Plaintiff’s present counsel urges that New York City counsel relinquished an intoxication claim as a quid pro quo for retention of venue in Kings County. If such were the case, the issue here would be easily determined. However, counsel for plaintiff in Kings County did much more than that. They claimed that “there is nothing in the record of the investigation conducted by the State Police to indicate intoxication” and that the “intoxication issue has been fabricated by [defendant] so that it could claim the need for additional witnesses”. They concluded by stating that “[l]est there be any doubt, [plaintiff] again unequivocally states that she will not claim that the [defendant] was intoxicated” (emphasis added). It strikes the court that such an assertion by the plaintiff’s then counsel, if enforceable, is as binding on plaintiff as if she herself had made it in open court (Mark v City of Buffalo, 87 NY 184). To hold otherwise would invite litigants to change counsel at any time an otherwise binding concession was made in litigation which, upon reflection, appears inappropriate and thereby undo the same. Such a holding might well encourage trial tactics which could undermine the integrity of our judicial proceedings.3

*948Plaintiff contends that the statement made by New York City counsel in their reply brief on appeal does not constitute a stipulation as provided for in CPLR 2104, since it is not in writing and subscribed by her or by her attorneys. That assertion is questionable in view of the fact that it is contained in a printed brief filed with the Appellate Division. Nevertheless, it most assuredly can be considered a concession made in open court and it has long been the rule that “stipulations or concessions made in open court, despite statutory or rule requirements for writings, would be enforced over the objection of lack of a subscribed writing” (Matter of Dolgin Eldert Corp., 31 NY2d 1, 9). As was stated in Banks v American Tract Soc. (4 Sandf Ch 467, 499): “The defendants’ declarations on [the] occasion [of the motion] were intended to have weight with the court on the pending motion. They were a solemn statement, equivalent to a promise or engagement, made to the court and the adverse party”. Such is the case at bar. As to whether or not the concession at bar was one within the apparent authority of plaintiff’s counsel to make the court does not undertake to determine, since that question has not been raised by the plaintiff. Accordingly, the defendant’s motion to preclude is granted.

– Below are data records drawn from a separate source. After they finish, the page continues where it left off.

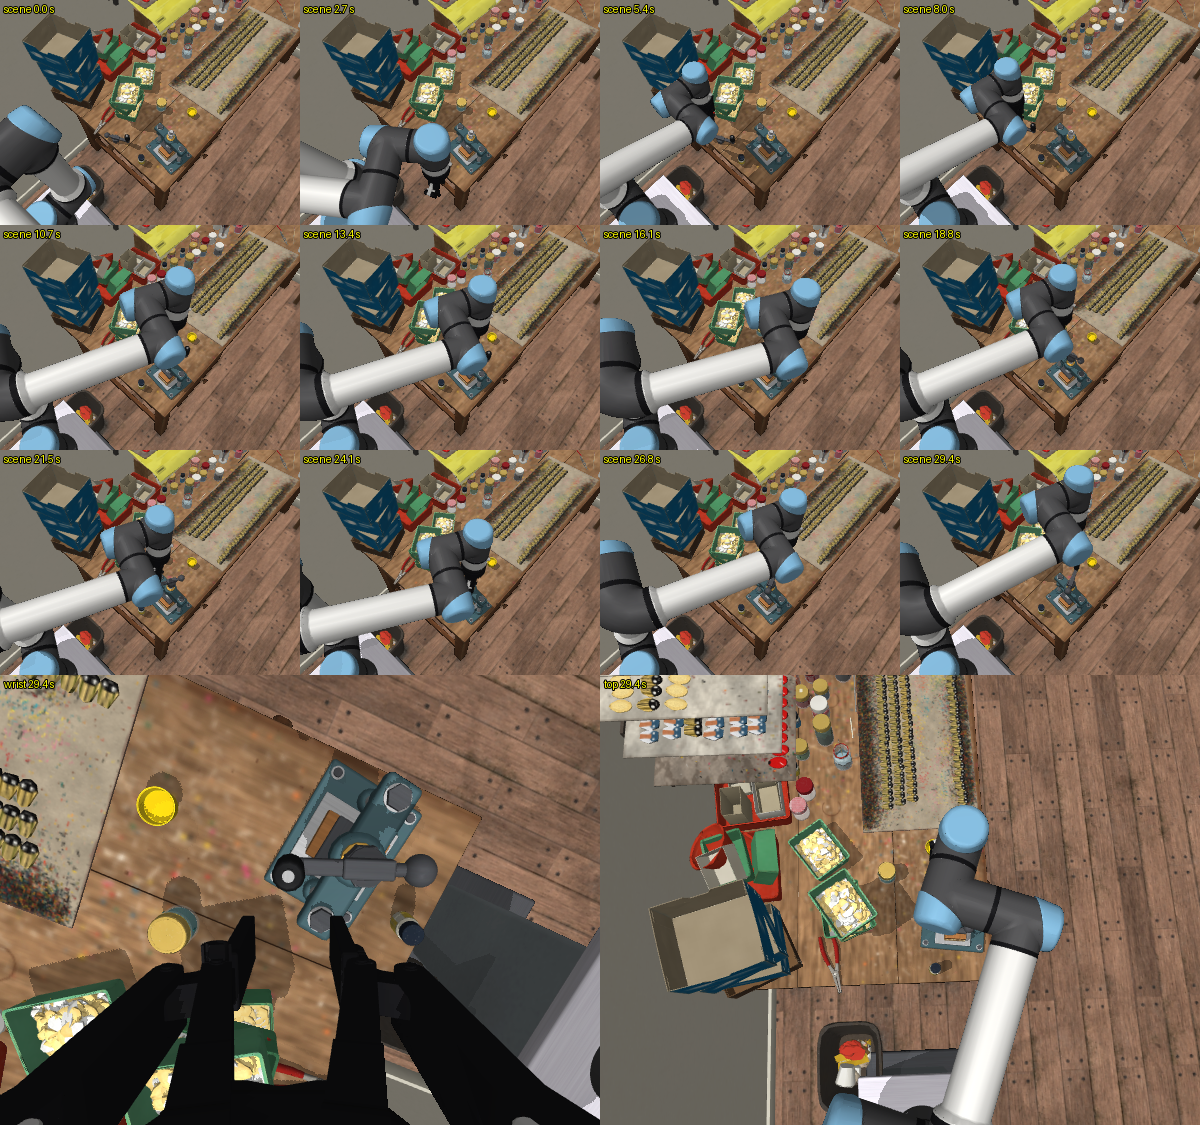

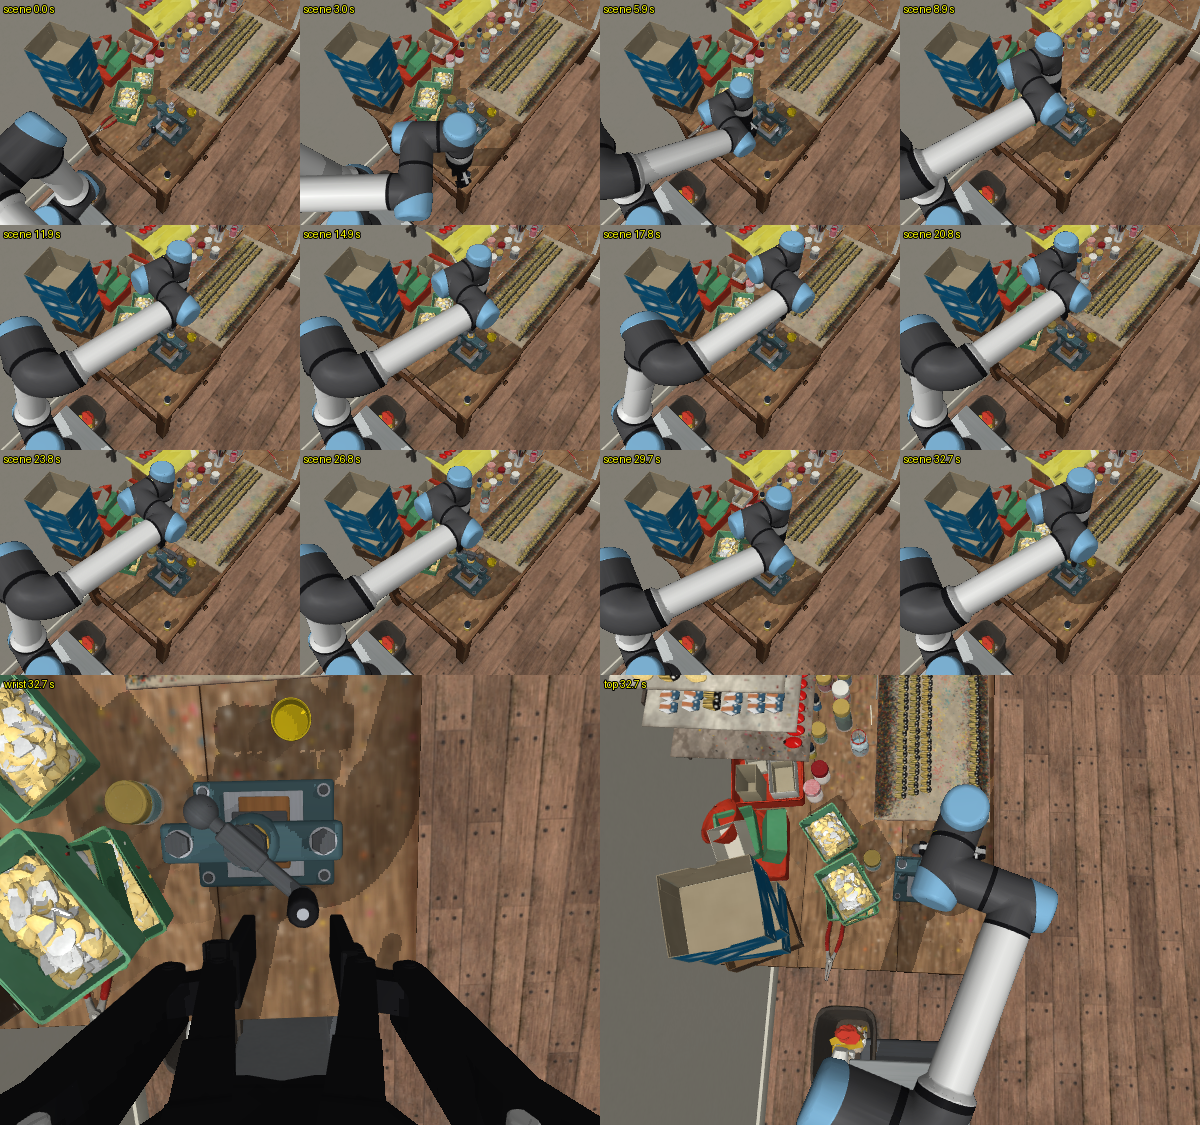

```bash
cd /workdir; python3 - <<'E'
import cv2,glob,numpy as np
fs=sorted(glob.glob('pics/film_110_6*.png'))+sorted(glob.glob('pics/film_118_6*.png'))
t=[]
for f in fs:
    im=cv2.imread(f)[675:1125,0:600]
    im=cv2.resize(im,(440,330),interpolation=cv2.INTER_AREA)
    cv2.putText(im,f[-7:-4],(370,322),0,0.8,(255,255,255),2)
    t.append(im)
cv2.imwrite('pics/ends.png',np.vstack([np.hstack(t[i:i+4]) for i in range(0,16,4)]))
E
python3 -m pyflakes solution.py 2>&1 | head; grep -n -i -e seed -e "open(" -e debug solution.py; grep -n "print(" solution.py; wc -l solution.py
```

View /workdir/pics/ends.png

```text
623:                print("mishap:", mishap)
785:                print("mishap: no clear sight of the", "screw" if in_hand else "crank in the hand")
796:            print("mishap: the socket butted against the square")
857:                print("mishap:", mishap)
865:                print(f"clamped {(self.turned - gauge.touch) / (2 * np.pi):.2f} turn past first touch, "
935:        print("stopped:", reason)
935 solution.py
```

The second branch of defendant’s motion must be conditionally denied. On the papers before the court it must be concluded that plaintiff is not in physical condition to attend an oral deposition in Chemung County. Therefore, defendant’s motion, in that regard, is denied upon the condition that the deposition be conducted in Kings County and that plaintiff pay the reasonable expenses of defense counsel in attending said deposition together with attorney’s fees at the rate of $75 per hour for the time necessary to travel to and from Chemung County, but not for the taking of the deposition, since that is an expense which would be incurred by defendant in any event. The attorneys should agree to a mutually convenient date, time and place of said deposition to be included in the order submitted herein. In the event of their inability to do so the court will do so arbitrarily.

. Defendant seems to have assumed that such an issue would arise at trial based upon the plaintiff’s third cause of action for punitive damages based upon the alleged wanton, willful and malicious acts of the defendant.

. The court says apparently, because in their brief on appeal to the Appellate Division, New York counsel “reasserts” their position at motion term. Their position must have been taken at oral argument, because there is nothing in the opposing affidavits or their memorandum of law which asserts that intoxication would not be an issue.

. It should be noted that, in the case at bar, there is not the slightest indication that Chemung County counsel has engaged in any impropriety in serving the amended bill of particulars nor is there any indication whatsoever that New York City counsel has referred this case for an improper reason and the court does not mean to so imply.